Solo pochi giorni fa parlavamo delle miniserie televisiva intitolata ”Painkiller” che affrontava la vicenda dell’azienda farmaceutica Purdue pharma e della crisi degli oppiodi che ha provocato.

Oggi ci ritorniamo prendendo spunto da un articolo di Pharmastar dal titolo “Painkiller, la vera storia dell’epidemia Usa da abuso di oppioidi” alla cui lettura integrale rimandiamo.

La serie televisiva indaga le origini e le conseguenze della crisi degli oppioidi in Usa ed è costruita su quattro livelli di narrazione che si incrociano, mostrando vari aspetti di questo pesante problema e facendo chiarezza su quanto realmente accaduto.

Pubblichiamo alcuni stralci dell’articolo.

Il primo livello di narrazione si fonda sull’indagine governativa, partita da un team di avvocati americani, sugli abusi commessi nella prescrizione di oppioidi. Il secondo livello è la storia di un artigiano che dopo un brutto incidente sul lavoro e un intervento chirurgico alquanto complicato, inizia ad accusare dolore cronico e per lenirlo entra nel tunnel della dipendenza da oppioidi, in particolare di questo oppioide prodotto dalla Purdue arrivando ad assumerlo a dosaggi molto elevati e non sicuri.

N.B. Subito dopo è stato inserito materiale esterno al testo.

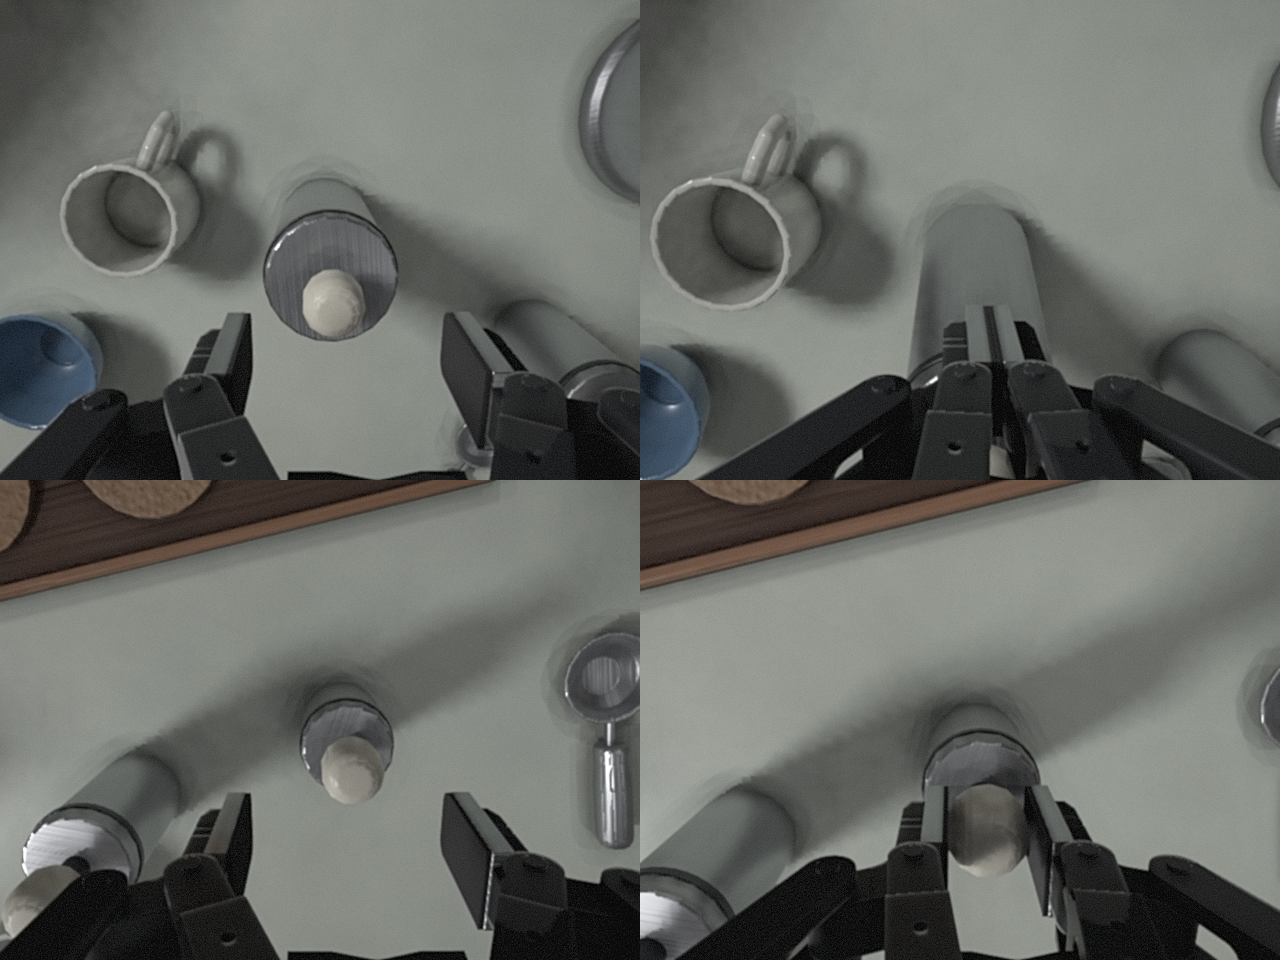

Il terzo livello è la storia della famiglia Sackler che per avidità trasforma un vecchio farmaco di sua produzione, in qualcosa di molto più potente e soprattutto spinge i medici a prescriverlo ad alti dosaggi che creano non solo dipendenza ma conseguenze pesanti, fino alla morte. L’ultimo livello, che si incrocia con tutti gli altri, è la storia di chi promuove il farmaco utilizzando tecniche di marketing aggressive e spregiudicate.

Come è stato promosso il farmaco
La spregiudicata casa farmaceutica nel momento d’oro di diffusione del farmaco ha reclutato un esercito di informatori farmaceutici giovani e attraenti per fare pressione sui medici affinché lo prescrivano; anzi, affinché i medici prescrivessero più milligrammi, indipendentemente dalla condizione clinica.
Oltre che fare pressioni sui medici di famiglia e i farmacisti, la casa farmaceutica fece sì che le organizzazioni mediche ufficiali diffondessero messaggi che magnificavano l’efficacia del farmaco sottovalutando i rischi di creare una forte dipendenza.

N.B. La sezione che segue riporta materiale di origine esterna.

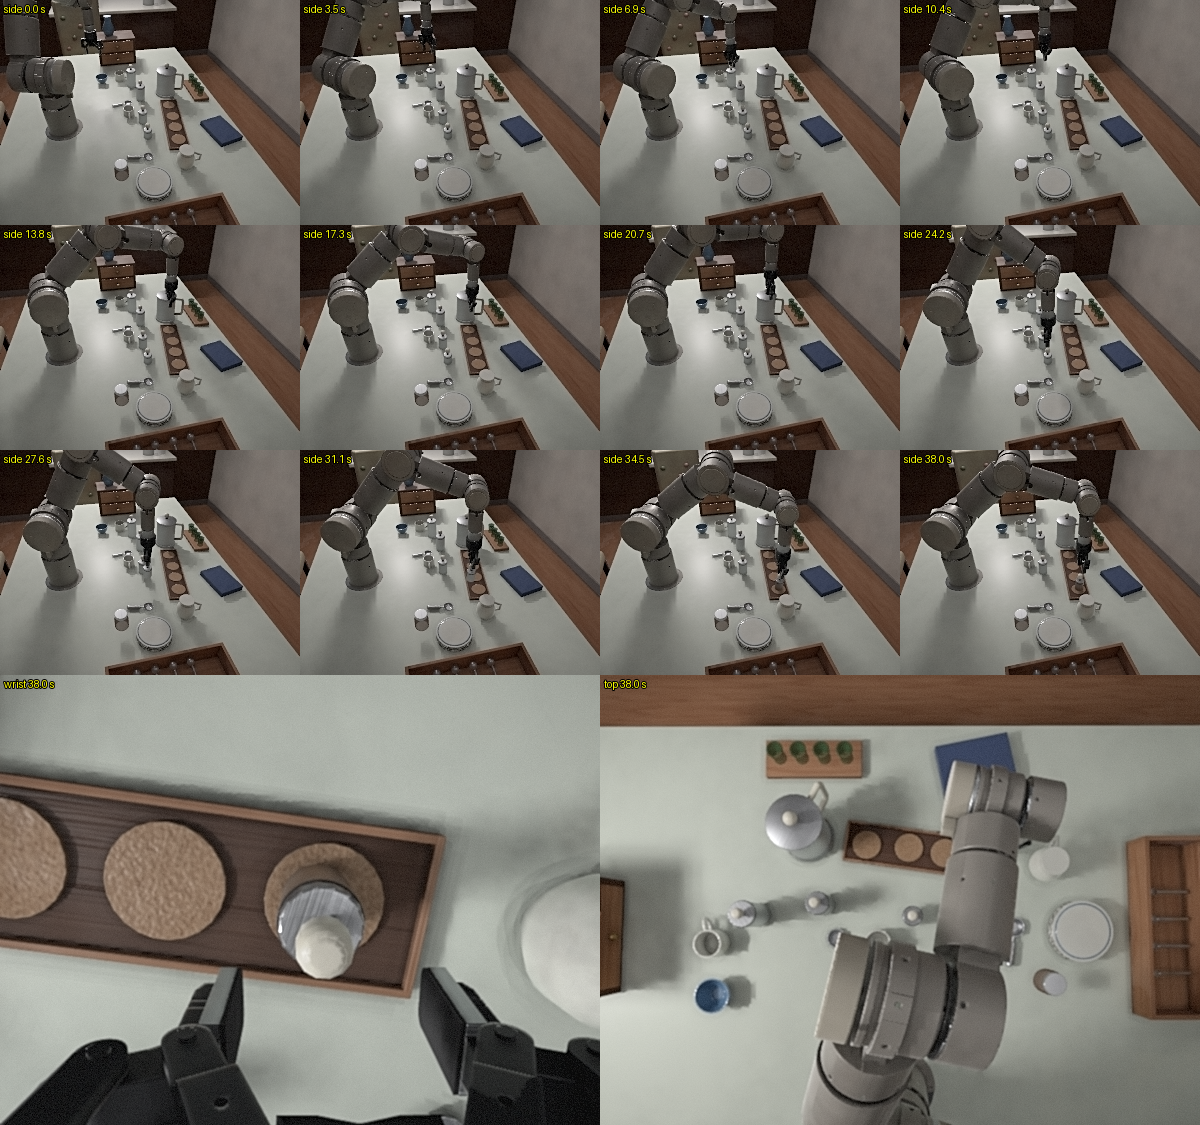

Entrato sul mercato nel 1996, il farmaco è passato nel giro di 4 anni da 48 milioni di dollari di vendite a 1.1 miliardi di dollari.
Purdue Pharma conosceva benissimo i rischi di dipendenza ma ne trasse vantaggio, promuovendolo ampiamente. Molte persone divennero dipendenti, spingendolo a diventare uno dei farmaci più abusati negli USA.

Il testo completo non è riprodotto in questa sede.